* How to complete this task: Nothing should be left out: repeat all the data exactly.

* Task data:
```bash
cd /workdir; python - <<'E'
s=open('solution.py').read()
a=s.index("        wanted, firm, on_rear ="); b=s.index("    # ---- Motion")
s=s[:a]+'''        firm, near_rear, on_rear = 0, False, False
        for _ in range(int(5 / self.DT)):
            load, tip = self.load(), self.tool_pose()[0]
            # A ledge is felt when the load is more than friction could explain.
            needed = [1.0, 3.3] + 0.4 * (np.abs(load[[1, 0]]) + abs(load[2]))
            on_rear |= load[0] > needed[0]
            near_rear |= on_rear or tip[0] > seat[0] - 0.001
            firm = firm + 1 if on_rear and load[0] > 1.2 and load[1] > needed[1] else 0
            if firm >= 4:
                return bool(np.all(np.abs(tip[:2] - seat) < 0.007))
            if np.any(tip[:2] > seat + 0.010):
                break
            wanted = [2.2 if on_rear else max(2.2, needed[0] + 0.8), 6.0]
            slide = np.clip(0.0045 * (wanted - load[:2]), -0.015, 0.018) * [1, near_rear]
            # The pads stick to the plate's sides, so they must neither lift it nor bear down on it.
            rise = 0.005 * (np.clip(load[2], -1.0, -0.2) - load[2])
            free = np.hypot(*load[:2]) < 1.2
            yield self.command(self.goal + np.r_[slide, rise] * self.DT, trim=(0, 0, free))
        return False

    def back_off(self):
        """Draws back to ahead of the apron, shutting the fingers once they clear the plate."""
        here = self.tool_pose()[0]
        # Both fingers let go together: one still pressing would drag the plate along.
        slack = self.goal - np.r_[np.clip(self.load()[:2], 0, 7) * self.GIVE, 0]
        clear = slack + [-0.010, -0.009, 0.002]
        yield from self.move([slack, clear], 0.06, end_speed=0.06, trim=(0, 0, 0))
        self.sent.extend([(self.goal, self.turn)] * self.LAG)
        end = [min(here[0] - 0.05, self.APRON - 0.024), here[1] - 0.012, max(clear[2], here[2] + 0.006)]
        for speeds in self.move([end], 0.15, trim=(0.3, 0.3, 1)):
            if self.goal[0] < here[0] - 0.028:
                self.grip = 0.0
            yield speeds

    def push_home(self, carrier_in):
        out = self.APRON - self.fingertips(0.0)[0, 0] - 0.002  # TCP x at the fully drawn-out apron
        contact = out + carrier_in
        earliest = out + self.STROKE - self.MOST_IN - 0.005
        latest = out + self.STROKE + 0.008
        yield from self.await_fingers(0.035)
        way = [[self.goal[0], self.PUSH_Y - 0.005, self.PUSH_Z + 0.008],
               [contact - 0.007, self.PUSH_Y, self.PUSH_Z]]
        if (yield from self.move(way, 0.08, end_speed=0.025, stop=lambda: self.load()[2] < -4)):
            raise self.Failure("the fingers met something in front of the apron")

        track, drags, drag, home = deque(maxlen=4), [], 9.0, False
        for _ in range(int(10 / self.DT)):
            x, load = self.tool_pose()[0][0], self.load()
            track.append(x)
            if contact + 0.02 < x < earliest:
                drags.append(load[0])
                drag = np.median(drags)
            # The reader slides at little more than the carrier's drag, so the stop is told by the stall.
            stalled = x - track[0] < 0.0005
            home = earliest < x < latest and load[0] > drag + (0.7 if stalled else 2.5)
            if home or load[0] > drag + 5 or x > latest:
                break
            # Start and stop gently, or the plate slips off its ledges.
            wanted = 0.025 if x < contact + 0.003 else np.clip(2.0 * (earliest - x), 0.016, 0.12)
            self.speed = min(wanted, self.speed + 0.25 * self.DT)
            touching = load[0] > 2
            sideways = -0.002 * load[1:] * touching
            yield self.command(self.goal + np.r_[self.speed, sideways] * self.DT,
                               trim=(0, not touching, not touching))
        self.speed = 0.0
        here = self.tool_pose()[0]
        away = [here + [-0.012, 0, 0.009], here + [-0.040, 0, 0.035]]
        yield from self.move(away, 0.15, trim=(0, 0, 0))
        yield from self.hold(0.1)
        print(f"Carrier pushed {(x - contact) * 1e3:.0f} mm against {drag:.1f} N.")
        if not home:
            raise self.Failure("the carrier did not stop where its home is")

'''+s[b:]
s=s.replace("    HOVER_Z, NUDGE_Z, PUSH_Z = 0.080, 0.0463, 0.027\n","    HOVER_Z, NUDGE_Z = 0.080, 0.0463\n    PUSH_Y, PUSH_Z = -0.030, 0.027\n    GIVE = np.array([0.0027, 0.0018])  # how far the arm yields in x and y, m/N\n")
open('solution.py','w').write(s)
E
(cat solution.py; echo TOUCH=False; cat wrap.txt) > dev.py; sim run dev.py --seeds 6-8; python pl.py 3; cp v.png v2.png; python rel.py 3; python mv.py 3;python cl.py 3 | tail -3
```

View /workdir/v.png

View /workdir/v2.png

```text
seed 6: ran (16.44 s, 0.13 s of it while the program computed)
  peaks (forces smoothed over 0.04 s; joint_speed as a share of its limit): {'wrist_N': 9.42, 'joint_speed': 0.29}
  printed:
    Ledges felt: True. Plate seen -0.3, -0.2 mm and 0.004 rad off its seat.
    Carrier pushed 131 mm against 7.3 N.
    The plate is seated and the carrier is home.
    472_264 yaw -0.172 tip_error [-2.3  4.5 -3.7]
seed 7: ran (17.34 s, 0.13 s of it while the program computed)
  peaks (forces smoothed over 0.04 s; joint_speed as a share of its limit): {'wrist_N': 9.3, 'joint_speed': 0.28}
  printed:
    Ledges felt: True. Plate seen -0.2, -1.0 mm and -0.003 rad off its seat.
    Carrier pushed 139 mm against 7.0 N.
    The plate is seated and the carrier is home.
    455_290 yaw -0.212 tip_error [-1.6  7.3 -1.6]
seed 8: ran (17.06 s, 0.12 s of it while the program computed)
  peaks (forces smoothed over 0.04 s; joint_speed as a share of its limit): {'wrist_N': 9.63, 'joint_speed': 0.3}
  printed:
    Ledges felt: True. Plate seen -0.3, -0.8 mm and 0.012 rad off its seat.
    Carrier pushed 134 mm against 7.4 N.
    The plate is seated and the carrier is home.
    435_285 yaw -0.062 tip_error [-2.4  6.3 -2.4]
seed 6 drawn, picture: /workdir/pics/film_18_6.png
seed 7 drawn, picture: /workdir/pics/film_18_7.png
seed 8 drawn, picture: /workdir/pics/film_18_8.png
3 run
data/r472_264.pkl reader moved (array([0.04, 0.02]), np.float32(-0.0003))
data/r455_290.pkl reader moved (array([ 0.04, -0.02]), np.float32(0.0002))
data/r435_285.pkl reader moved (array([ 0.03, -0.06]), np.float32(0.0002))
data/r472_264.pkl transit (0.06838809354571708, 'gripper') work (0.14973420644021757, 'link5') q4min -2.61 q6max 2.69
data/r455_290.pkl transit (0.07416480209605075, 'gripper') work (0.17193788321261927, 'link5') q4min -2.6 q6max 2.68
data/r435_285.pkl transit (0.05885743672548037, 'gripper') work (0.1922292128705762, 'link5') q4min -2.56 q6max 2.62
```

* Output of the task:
```bash
cd /workdir; python - <<'E'
s=open('solution.py').read()
a=s.index("        wanted, firm, on_rear ="); b=s.index("    # ---- Motion")
s=s[:a]+'''        firm, near_rear, on_rear = 0, False, False
        for _ in range(int(5 / self.DT)):
            load, tip = self.load(), self.tool_pose()[0]
            # A ledge is felt when the load is more than friction could explain.
            needed = [1.0, 3.3] + 0.4 * (np.abs(load[[1, 0]]) + abs(load[2]))
            on_rear |= load[0] > needed[0]
            near_rear |= on_rear or tip[0] > seat[0] - 0.001
            firm = firm + 1 if on_rear and load[0] > 1.2 and load[1] > needed[1] else 0
            if firm >= 4:
                return bool(np.all(np.abs(tip[:2] - seat) < 0.007))
            if np.any(tip[:2] > seat + 0.010):
                break
            wanted = [2.2 if on_rear else max(2.2, needed[0] + 0.8), 6.0]
            slide = np.clip(0.0045 * (wanted - load[:2]), -0.015, 0.018) * [1, near_rear]
            # The pads stick to the plate's sides, so they must neither lift it nor bear down on it.
            rise = 0.005 * (np.clip(load[2], -1.0, -0.2) - load[2])
            free = np.hypot(*load[:2]) < 1.2
            yield self.command(self.goal + np.r_[slide, rise] * self.DT, trim=(0, 0, free))
        return False

    def back_off(self):
        """Draws back to ahead of the apron, shutting the fingers once they clear the plate."""
        here = self.tool_pose()[0]
        # Both fingers let go together: one still pressing would drag the plate along.
        slack = self.goal - np.r_[np.clip(self.load()[:2], 0, 7) * self.GIVE, 0]
        clear = slack + [-0.010, -0.009, 0.002]
        yield from self.move([slack, clear], 0.06, end_speed=0.06, trim=(0, 0, 0))
        self.sent.extend([(self.goal, self.turn)] * self.LAG)
        end = [min(here[0] - 0.05, self.APRON - 0.024), here[1] - 0.012, max(clear[2], here[2] + 0.006)]
        for speeds in self.move([end], 0.15, trim=(0.3, 0.3, 1)):
            if self.goal[0] < here[0] - 0.028:
                self.grip = 0.0
            yield speeds

    def push_home(self, carrier_in):
        out = self.APRON - self.fingertips(0.0)[0, 0] - 0.002  # TCP x at the fully drawn-out apron
        contact = out + carrier_in
        earliest = out + self.STROKE - self.MOST_IN - 0.005
        latest = out + self.STROKE + 0.008
        yield from self.await_fingers(0.035)
        way = [[self.goal[0], self.PUSH_Y - 0.005, self.PUSH_Z + 0.008],
               [contact - 0.007, self.PUSH_Y, self.PUSH_Z]]
        if (yield from self.move(way, 0.08, end_speed=0.025, stop=lambda: self.load()[2] < -4)):
            raise self.Failure("the fingers met something in front of the apron")

        track, drags, drag, home = deque(maxlen=4), [], 9.0, False
        for _ in range(int(10 / self.DT)):
            x, load = self.tool_pose()[0][0], self.load()
            track.append(x)
            if contact + 0.02 < x < earliest:
                drags.append(load[0])
                drag = np.median(drags)
            # The reader slides at little more than the carrier's drag, so the stop is told by the stall.
            stalled = x - track[0] < 0.0005
            home = earliest < x < latest and load[0] > drag + (0.7 if stalled else 2.5)
            if home or load[0] > drag + 5 or x > latest:
                break
            # Start and stop gently, or the plate slips off its ledges.
            wanted = 0.025 if x < contact + 0.003 else np.clip(2.0 * (earliest - x), 0.016, 0.12)
            self.speed = min(wanted, self.speed + 0.25 * self.DT)
            touching = load[0] > 2
            sideways = -0.002 * load[1:] * touching
            yield self.command(self.goal + np.r_[self.speed, sideways] * self.DT,
                               trim=(0, not touching, not touching))
        self.speed = 0.0
        here = self.tool_pose()[0]
        away = [here + [-0.012, 0, 0.009], here + [-0.040, 0, 0.035]]
        yield from self.move(away, 0.15, trim=(0, 0, 0))
        yield from self.hold(0.1)
        print(f"Carrier pushed {(x - contact) * 1e3:.0f} mm against {drag:.1f} N.")
        if not home:
            raise self.Failure("the carrier did not stop where its home is")

'''+s[b:]
s=s.replace("    HOVER_Z, NUDGE_Z, PUSH_Z = 0.080, 0.0463, 0.027\n","    HOVER_Z, NUDGE_Z = 0.080, 0.0463\n    PUSH_Y, PUSH_Z = -0.030, 0.027\n    GIVE = np.array([0.0027, 0.0018])  # how far the arm yields in x and y, m/N\n")
open('solution.py','w').write(s)
E
(cat solution.py; echo TOUCH=False; cat wrap.txt) > dev.py; sim run dev.py --seeds 6-8; python pl.py 3; cp v.png v2.png; python rel.py 3; python mv.py 3;python cl.py 3 | tail -3
```

View /workdir/v.png

View /workdir/v2.png

```text
seed 6: ran (16.44 s, 0.13 s of it while the program computed)
  peaks (forces smoothed over 0.04 s; joint_speed as a share of its limit): {'wrist_N': 9.42, 'joint_speed': 0.29}
  printed:
    Ledges felt: True. Plate seen -0.3, -0.2 mm and 0.004 rad off its seat.
    Carrier pushed 131 mm against 7.3 N.
    The plate is seated and the carrier is home.
    472_264 yaw -0.172 tip_error [-2.3  4.5 -3.7]
seed 7: ran (17.34 s, 0.13 s of it while the program computed)
  peaks (forces smoothed over 0.04 s; joint_speed as a share of its limit): {'wrist_N': 9.3, 'joint_speed': 0.28}
  printed:
    Ledges felt: True. Plate seen -0.2, -1.0 mm and -0.003 rad off its seat.
    Carrier pushed 139 mm against 7.0 N.
    The plate is seated and the carrier is home.
    455_290 yaw -0.212 tip_error [-1.6  7.3 -1.6]
seed 8: ran (17.06 s, 0.12 s of it while the program computed)
  peaks (forces smoothed over 0.04 s; joint_speed as a share of its limit): {'wrist_N': 9.63, 'joint_speed': 0.3}
  printed:
    Ledges felt: True. Plate seen -0.3, -0.8 mm and 0.012 rad off its seat.
    Carrier pushed 134 mm against 7.4 N.
    The plate is seated and the carrier is home.
    435_285 yaw -0.062 tip_error [-2.4  6.3 -2.4]
seed 6 drawn, picture: /workdir/pics/film_18_6.png
seed 7 drawn, picture: /workdir/pics/film_18_7.png
seed 8 drawn, picture: /workdir/pics/film_18_8.png
3 run
data/r472_264.pkl reader moved (array([0.04, 0.02]), np.float32(-0.0003))
data/r455_290.pkl reader moved (array([ 0.04, -0.02]), np.float32(0.0002))
data/r435_285.pkl reader moved (array([ 0.03, -0.06]), np.float32(0.0002))
data/r472_264.pkl transit (0.06838809354571708, 'gripper') work (0.14973420644021757, 'link5') q4min -2.61 q6max 2.69
data/r455_290.pkl transit (0.07416480209605075, 'gripper') work (0.17193788321261927, 'link5') q4min -2.6 q6max 2.68
data/r435_285.pkl transit (0.05885743672548037, 'gripper') work (0.1922292128705762, 'link5') q4min -2.56 q6max 2.62
```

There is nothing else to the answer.